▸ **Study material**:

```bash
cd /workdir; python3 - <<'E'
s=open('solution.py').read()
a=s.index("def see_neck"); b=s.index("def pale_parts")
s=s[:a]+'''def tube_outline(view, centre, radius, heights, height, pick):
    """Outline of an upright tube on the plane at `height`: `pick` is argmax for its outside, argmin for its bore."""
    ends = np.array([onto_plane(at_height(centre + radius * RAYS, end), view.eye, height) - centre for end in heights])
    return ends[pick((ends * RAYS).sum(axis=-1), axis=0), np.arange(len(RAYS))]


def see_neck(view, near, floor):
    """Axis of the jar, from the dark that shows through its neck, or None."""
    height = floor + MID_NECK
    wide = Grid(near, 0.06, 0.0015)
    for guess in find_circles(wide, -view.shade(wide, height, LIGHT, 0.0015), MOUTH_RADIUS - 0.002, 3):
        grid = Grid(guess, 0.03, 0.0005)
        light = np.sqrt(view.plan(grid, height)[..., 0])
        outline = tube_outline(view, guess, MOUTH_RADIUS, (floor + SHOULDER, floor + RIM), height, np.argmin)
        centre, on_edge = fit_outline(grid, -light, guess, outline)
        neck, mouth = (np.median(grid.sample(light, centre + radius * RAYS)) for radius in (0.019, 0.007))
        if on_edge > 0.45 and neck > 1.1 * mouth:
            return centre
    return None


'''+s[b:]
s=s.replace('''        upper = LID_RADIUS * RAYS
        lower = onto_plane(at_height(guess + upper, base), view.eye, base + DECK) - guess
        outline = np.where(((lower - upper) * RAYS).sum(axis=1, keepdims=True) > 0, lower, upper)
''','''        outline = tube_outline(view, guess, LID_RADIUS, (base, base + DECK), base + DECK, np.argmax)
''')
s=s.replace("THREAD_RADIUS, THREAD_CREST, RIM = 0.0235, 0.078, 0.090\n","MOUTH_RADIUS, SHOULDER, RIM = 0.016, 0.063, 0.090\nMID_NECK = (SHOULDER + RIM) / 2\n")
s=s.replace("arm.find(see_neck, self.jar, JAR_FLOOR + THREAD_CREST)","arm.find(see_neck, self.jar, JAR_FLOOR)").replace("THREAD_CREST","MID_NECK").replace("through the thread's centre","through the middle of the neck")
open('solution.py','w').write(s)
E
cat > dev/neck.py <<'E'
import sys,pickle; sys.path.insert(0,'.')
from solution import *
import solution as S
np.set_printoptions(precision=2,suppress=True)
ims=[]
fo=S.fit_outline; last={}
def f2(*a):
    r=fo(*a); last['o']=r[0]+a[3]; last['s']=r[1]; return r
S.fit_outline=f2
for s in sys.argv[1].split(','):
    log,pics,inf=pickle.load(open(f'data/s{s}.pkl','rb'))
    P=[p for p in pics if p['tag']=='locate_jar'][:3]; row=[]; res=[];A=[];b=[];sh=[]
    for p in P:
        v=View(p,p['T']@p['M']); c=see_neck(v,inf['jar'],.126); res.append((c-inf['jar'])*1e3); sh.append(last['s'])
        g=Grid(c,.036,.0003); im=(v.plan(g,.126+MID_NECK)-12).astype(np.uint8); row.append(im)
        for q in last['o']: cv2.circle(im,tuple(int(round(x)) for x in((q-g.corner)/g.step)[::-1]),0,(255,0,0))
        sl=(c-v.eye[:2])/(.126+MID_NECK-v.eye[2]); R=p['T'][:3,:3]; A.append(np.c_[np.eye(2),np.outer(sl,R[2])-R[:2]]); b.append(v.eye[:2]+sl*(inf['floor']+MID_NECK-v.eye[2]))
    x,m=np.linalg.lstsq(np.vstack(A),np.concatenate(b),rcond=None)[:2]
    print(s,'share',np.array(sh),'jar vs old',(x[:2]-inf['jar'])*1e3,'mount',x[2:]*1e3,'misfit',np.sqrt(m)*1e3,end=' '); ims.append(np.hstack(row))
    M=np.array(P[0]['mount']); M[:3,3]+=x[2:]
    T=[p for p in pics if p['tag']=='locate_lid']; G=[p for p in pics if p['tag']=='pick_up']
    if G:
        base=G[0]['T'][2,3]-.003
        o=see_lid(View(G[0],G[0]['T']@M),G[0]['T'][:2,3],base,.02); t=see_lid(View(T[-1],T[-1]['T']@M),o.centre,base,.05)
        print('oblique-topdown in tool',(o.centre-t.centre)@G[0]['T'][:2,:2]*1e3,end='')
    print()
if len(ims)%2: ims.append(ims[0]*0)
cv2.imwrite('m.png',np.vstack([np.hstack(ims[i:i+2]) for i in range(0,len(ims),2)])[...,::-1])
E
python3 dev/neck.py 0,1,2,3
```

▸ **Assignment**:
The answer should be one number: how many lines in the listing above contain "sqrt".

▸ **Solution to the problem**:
2